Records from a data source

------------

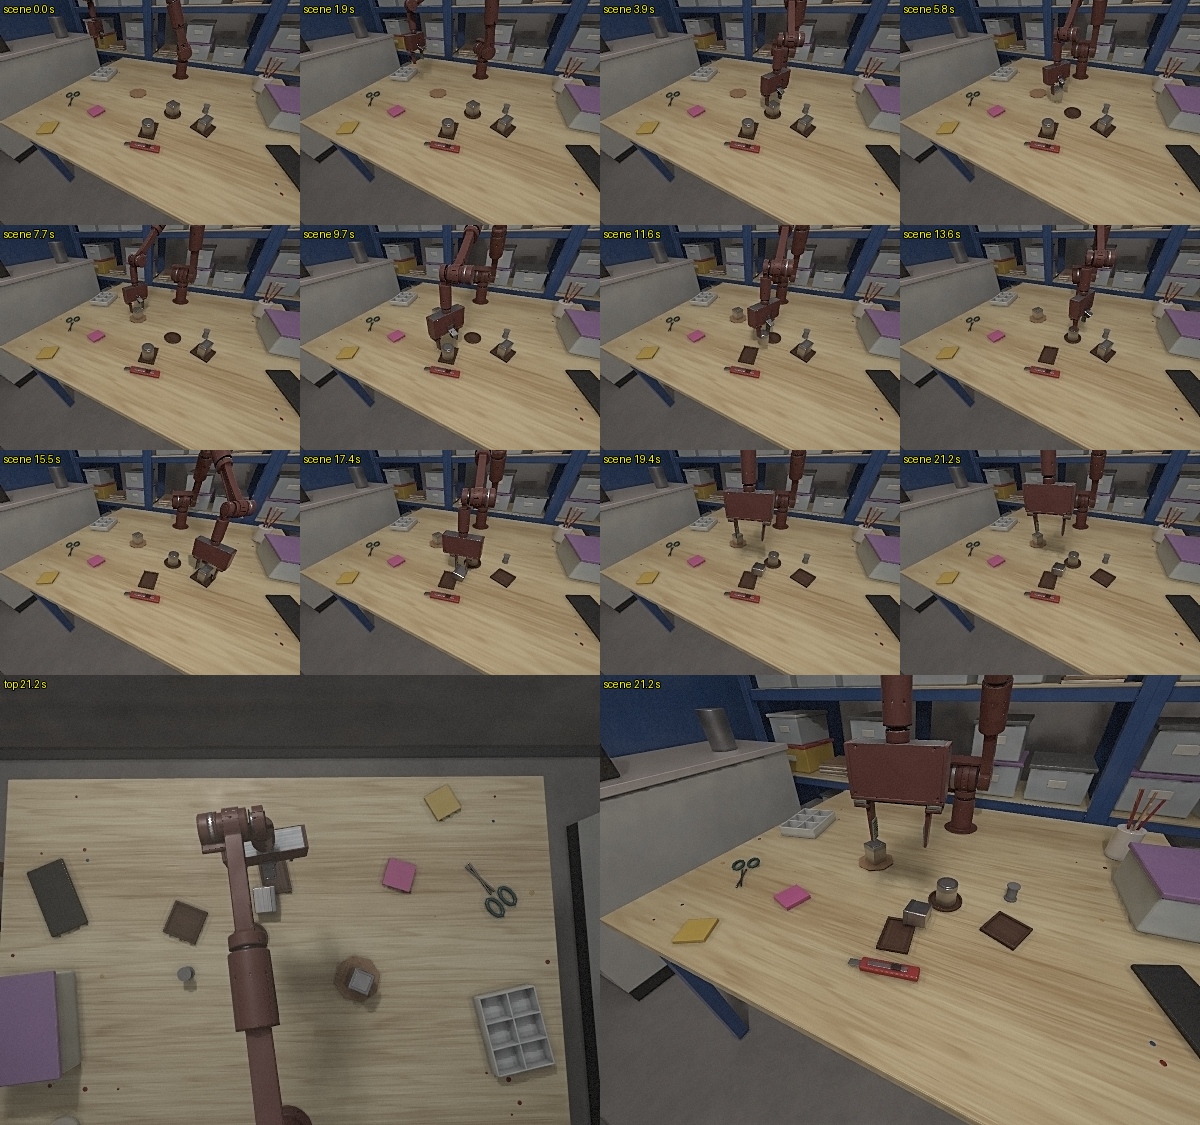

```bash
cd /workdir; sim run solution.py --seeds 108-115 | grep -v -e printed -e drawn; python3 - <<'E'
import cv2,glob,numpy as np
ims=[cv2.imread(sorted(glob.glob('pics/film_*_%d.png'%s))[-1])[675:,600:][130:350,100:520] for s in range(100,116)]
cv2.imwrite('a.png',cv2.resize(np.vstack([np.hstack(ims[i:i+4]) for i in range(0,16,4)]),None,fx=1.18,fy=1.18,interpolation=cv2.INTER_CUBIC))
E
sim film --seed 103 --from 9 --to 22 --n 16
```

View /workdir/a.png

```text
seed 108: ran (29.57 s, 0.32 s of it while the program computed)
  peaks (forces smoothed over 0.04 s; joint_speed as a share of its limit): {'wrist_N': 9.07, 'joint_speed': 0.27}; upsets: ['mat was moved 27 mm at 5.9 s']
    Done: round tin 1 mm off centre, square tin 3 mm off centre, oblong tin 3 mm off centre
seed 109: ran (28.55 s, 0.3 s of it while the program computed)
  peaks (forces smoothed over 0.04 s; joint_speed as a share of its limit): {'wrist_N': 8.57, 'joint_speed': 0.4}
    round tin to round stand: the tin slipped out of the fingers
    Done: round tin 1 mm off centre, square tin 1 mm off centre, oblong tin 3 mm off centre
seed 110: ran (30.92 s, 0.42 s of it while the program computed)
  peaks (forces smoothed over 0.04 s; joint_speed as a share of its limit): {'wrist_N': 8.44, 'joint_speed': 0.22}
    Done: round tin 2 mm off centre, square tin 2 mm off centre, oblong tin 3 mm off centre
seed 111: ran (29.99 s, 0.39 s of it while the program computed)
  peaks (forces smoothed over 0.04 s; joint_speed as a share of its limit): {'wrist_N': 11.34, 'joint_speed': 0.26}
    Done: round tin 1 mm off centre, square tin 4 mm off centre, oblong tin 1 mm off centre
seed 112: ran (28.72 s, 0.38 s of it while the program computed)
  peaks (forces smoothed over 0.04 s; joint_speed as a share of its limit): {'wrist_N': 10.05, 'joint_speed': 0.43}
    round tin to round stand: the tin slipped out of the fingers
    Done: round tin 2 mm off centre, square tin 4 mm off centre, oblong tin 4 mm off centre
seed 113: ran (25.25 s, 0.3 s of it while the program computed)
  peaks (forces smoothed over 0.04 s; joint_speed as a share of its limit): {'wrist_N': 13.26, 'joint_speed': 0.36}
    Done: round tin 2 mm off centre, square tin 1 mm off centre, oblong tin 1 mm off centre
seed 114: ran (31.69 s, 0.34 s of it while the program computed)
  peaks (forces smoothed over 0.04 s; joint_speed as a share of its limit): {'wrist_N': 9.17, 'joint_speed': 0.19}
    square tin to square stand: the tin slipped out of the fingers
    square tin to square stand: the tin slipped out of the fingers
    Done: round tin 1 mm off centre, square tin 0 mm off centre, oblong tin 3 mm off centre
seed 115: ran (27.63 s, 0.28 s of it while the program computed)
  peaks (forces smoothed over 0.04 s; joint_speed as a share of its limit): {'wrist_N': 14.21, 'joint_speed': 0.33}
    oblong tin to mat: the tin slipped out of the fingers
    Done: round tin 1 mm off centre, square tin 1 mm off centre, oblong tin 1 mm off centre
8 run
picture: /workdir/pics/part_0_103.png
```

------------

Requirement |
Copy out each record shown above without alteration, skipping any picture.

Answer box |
```bash
cd /workdir; sim run solution.py --seeds 108-115 | grep -v -e printed -e drawn; python3 - <<'E'
import cv2,glob,numpy as np
ims=[cv2.imread(sorted(glob.glob('pics/film_*_%d.png'%s))[-1])[675:,600:][130:350,100:520] for s in range(100,116)]
cv2.imwrite('a.png',cv2.resize(np.vstack([np.hstack(ims[i:i+4]) for i in range(0,16,4)]),None,fx=1.18,fy=1.18,interpolation=cv2.INTER_CUBIC))
E
sim film --seed 103 --from 9 --to 22 --n 16
```

View /workdir/a.png

```text
seed 108: ran (29.57 s, 0.32 s of it while the program computed)
  peaks (forces smoothed over 0.04 s; joint_speed as a share of its limit): {'wrist_N': 9.07, 'joint_speed': 0.27}; upsets: ['mat was moved 27 mm at 5.9 s']
    Done: round tin 1 mm off centre, square tin 3 mm off centre, oblong tin 3 mm off centre
seed 109: ran (28.55 s, 0.3 s of it while the program computed)
  peaks (forces smoothed over 0.04 s; joint_speed as a share of its limit): {'wrist_N': 8.57, 'joint_speed': 0.4}
    round tin to round stand: the tin slipped out of the fingers
    Done: round tin 1 mm off centre, square tin 1 mm off centre, oblong tin 3 mm off centre
seed 110: ran (30.92 s, 0.42 s of it while the program computed)
  peaks (forces smoothed over 0.04 s; joint_speed as a share of its limit): {'wrist_N': 8.44, 'joint_speed': 0.22}
    Done: round tin 2 mm off centre, square tin 2 mm off centre, oblong tin 3 mm off centre
seed 111: ran (29.99 s, 0.39 s of it while the program computed)
  peaks (forces smoothed over 0.04 s; joint_speed as a share of its limit): {'wrist_N': 11.34, 'joint_speed': 0.26}
    Done: round tin 1 mm off centre, square tin 4 mm off centre, oblong tin 1 mm off centre
seed 112: ran (28.72 s, 0.38 s of it while the program computed)
  peaks (forces smoothed over 0.04 s; joint_speed as a share of its limit): {'wrist_N': 10.05, 'joint_speed': 0.43}
    round tin to round stand: the tin slipped out of the fingers
    Done: round tin 2 mm off centre, square tin 4 mm off centre, oblong tin 4 mm off centre
seed 113: ran (25.25 s, 0.3 s of it while the program computed)
  peaks (forces smoothed over 0.04 s; joint_speed as a share of its limit): {'wrist_N': 13.26, 'joint_speed': 0.36}
    Done: round tin 2 mm off centre, square tin 1 mm off centre, oblong tin 1 mm off centre
seed 114: ran (31.69 s, 0.34 s of it while the program computed)
  peaks (forces smoothed over 0.04 s; joint_speed as a share of its limit): {'wrist_N': 9.17, 'joint_speed': 0.19}
    square tin to square stand: the tin slipped out of the fingers
    square tin to square stand: the tin slipped out of the fingers
    Done: round tin 1 mm off centre, square tin 0 mm off centre, oblong tin 3 mm off centre
seed 115: ran (27.63 s, 0.28 s of it while the program computed)
  peaks (forces smoothed over 0.04 s; joint_speed as a share of its limit): {'wrist_N': 14.21, 'joint_speed': 0.33}
    oblong tin to mat: the tin slipped out of the fingers
    Done: round tin 1 mm off centre, square tin 1 mm off centre, oblong tin 1 mm off centre
8 run
picture: /workdir/pics/part_0_103.png
```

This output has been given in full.